Мухина. Ну, что ж? двое-так двое,— тем лучше! верно с знакомым или родственником. Ах, жаль что уехал Гаврило Иваныч! Он-бы лучше ознакомил нас.

 

Лизанька. Мамаша, я, кажется, нехорошо одета, да у меня что то ужасно и сердце бьется!… Я уйду…

 

Мухина (в сильном волнении). Ну, как-же тебе не стыдно?… (Обнимая ее и целуя) Радуйся дитя мое… Бог посылает тебе счастие…

 

Лизанька. Мамаша, да вы и сами ужасно дрожите… Ах, Боже мой, вы даже в лице изменились…

 

Мухина (стараясь ободриться). Неужели?

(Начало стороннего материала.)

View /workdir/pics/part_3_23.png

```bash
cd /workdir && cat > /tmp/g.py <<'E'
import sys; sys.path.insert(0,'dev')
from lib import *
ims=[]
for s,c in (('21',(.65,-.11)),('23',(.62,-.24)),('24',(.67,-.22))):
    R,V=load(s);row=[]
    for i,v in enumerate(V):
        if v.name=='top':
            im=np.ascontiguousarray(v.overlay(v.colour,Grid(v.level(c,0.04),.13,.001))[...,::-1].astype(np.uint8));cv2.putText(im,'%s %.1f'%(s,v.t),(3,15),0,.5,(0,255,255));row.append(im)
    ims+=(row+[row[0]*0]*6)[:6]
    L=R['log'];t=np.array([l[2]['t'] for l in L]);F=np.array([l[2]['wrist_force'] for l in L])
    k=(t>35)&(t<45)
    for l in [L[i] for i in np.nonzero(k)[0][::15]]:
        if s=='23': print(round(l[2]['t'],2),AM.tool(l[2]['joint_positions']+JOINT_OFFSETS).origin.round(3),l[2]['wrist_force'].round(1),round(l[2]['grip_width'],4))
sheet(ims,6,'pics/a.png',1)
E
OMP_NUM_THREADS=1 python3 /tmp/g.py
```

Ах, это все за тебя, моя душечка… верно… предчувствие… Пойдем, пойдем, надо и мне немножко оправиться… Сенюшка, зови их и попроси подождать… я сейчас… Да вели приготовить что нибудь позавтракать. Ах, Господи! у меня на сердце теперь… уж я и сама не пойму, что такое…

 

Лизанька. А у меня-то, мамаша, так бьется, так бьется, уйдемте поскорей.

 

Слуга. А! так теперь я смекнул, кто это приехал: женишок!

 

 

ЯВЛЕНИЕ V.

СЛУГА, потом ЛЕГКОЙ и ВАСИЛЬЕВ (входят одетые в модные фраки)

 

 

Слуга, (в дверях). Пожалуйте, господа… пожалуйте… барыня сейчас будет, неугодно-ли подождать маленько?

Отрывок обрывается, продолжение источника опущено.